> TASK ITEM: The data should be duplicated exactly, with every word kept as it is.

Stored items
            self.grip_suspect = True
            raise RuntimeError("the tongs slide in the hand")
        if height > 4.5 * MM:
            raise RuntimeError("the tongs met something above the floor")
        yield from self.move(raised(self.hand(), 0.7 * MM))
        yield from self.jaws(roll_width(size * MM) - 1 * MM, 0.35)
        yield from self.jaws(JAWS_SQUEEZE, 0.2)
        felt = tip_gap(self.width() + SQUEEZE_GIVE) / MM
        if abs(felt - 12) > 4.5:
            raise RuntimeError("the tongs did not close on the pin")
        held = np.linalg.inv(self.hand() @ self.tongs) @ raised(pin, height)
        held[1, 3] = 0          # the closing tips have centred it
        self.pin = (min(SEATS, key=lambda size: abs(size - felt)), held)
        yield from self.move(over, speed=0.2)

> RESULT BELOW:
            self.grip_suspect = True
            raise RuntimeError("the tongs slide in the hand")
        if height > 4.5 * MM:
            raise RuntimeError("the tongs met something above the floor")
        yield from self.move(raised(self.hand(), 0.7 * MM))
        yield from self.jaws(roll_width(size * MM) - 1 * MM, 0.35)
        yield from self.jaws(JAWS_SQUEEZE, 0.2)
        felt = tip_gap(self.width() + SQUEEZE_GIVE) / MM
        if abs(felt - 12) > 4.5:
            raise RuntimeError("the tongs did not close on the pin")
        held = np.linalg.inv(self.hand() @ self.tongs) @ raised(pin, height)
        held[1, 3] = 0          # the closing tips have centred it
        self.pin = (min(SEATS, key=lambda size: abs(size - felt)), held)
        yield from self.move(over, speed=0.2)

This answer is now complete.